Le cabinet de la ministre des Transports et de la Mobilité durable, Geneviève Guilbault, a simplement indiqué que le projet est « à l’étude ».
Bélugas
S’il n’est pas possible d’obtenir de détails concernant les analyses en cours, la décision qui sera prise pourrait s’avérer importante pour le béluga du Saint-Laurent. En effet, si le choix final s’arrête sur le port de Gros-Cacouna, le nouveau quai serait aménagé dans un secteur connu comme étant une « pouponnière » de l’espèce. L’utilisation intensive du secteur, notamment par des femelles accompagnées de jeunes, a d’ailleurs été réaffirmée par les experts de l’espèce dans le cadre du Symposium béluga 2023, qui se tenait à Montréal au cours des derniers jours.

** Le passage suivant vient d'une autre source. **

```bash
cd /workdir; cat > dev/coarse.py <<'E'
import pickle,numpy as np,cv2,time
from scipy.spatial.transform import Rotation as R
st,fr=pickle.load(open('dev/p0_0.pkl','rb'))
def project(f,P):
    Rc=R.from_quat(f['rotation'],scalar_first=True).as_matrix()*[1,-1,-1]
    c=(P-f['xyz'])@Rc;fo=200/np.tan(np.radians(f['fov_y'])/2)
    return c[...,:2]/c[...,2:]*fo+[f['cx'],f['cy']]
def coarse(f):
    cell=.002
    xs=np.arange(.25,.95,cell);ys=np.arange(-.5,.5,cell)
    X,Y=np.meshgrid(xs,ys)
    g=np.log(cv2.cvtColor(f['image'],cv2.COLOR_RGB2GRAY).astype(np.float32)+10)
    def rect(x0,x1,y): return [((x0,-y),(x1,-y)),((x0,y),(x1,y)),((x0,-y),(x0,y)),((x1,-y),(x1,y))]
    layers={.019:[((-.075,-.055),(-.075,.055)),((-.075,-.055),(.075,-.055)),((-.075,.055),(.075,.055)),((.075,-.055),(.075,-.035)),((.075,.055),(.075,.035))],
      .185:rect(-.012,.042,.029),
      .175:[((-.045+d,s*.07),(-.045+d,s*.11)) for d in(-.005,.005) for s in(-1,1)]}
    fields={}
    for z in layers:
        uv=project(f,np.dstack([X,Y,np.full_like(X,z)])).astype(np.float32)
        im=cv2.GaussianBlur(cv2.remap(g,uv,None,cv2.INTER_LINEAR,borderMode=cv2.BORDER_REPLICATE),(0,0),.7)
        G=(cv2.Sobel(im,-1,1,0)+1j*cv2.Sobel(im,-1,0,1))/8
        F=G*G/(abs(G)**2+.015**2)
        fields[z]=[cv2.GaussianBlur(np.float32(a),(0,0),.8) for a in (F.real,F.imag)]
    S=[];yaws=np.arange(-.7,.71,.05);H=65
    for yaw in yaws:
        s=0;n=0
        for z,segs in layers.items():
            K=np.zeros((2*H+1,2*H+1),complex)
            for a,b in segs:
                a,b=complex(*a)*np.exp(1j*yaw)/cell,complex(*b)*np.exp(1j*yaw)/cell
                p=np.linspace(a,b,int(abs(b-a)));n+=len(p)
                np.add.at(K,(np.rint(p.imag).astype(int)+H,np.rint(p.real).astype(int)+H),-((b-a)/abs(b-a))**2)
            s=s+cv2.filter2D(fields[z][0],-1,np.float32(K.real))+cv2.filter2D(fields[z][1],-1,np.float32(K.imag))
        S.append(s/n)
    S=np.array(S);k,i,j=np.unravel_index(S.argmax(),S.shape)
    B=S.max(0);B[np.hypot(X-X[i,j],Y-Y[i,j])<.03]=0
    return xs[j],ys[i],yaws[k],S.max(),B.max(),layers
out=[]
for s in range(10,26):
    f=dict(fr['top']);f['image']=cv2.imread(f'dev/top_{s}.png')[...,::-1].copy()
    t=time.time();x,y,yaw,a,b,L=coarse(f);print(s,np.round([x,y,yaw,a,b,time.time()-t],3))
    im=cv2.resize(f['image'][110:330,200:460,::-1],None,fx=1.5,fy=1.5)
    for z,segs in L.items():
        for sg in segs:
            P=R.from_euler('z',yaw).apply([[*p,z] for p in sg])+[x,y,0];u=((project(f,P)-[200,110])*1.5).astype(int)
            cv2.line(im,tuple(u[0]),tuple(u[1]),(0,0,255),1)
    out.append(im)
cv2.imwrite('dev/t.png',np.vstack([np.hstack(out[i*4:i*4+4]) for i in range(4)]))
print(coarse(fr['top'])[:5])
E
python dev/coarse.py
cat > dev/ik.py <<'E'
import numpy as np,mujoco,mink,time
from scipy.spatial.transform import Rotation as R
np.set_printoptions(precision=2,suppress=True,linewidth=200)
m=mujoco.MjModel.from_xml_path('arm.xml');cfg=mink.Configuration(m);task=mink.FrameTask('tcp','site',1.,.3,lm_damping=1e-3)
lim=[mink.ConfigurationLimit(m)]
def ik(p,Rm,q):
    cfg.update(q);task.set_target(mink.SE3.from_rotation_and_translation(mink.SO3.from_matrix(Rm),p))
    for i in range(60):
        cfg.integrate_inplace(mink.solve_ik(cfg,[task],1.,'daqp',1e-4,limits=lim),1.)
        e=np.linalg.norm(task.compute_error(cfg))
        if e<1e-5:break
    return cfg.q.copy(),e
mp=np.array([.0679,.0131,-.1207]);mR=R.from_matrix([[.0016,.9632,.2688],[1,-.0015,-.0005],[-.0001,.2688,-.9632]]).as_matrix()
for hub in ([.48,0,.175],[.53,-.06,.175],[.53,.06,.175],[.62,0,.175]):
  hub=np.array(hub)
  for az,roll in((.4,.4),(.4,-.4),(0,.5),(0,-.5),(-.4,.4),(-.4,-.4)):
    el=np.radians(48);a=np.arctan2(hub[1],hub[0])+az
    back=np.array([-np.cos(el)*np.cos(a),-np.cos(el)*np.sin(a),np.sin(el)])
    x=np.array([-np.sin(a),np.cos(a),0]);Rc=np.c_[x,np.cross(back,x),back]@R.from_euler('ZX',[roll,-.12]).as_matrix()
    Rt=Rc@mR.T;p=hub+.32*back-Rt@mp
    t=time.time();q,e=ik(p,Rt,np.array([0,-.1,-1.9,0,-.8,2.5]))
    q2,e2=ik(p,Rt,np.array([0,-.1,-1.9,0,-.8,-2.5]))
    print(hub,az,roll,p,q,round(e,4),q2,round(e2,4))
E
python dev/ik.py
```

« C’est un peu l’éléphant dans la pièce.Si jamais le traversier partait de Gros-Cacouna, ça augmenterait beaucoup les passages de navires. Actuellement, le port est relativement peu utilisé », souligne le président du comité de coordination du parc marin du Saguenay–Saint-Laurent, Émilien Pelletier.
« Il y a des enjeux pour le béluga dans ce secteur, et les enjeux vont se présenter très rapidement avec l’agrandissement du parc marin, parce que le secteur de Cacouna sera très certainement inclus dans le parc », ajoute-t-il. Le gouvernement du Québec et celui du Canada ont en effet annoncé plus tôt cette année leur intention d’agrandir la superficie du parc afin d’inclure la totalité de l’habitat essentiel estival du béluga, qui comprend le secteur de Cacouna.
Selon M. Pelletier, l’évaluation de ce volet environnemental du projet serait donc essentielle, notamment afin de vérifier l’impact du traversier NM Saaremaa, qui est actuellement utilisé pour le lien fluvial Matane–Baie-Comeau–Godbout. Ce navire, construit en 2010, est plus imposant, mais plus récent que le Trans-St-Laurent, construit en 1963. Un projet sur la « signature acoustique » des traversiers de la STQ est en cours.
Professeur en modélisation des systèmes socio-écologiques à l’Université du Québec en Outaouais, Clément Chion estime qu’« on manque d’informations » actuellement pour bien évaluer les impacts potentiels du lien fluvial sur les bélugas, qu’il parte de Rivière-du-Loup ou de Gros-Cacouna. « Il faudrait mener de nouvelles études pour analyser l’impact réel sur le comportement des animaux, les effets du dérangement, par exemple au moment de la mise bas, etc. », souligne-t-il.
En plus de la décision concernant l’avenir du traversier dans la région, le gouvernement du Québec doit décider cette année s’il autorise deux projets récurrents de dragage et de rejet de sédiments, pour les ports de Rivière-du-Loup et de Gros-Cacouna. Il n’existe toutefois aucune étude scientifique permettant d’évaluer les impacts de ces opérations sur le béluga.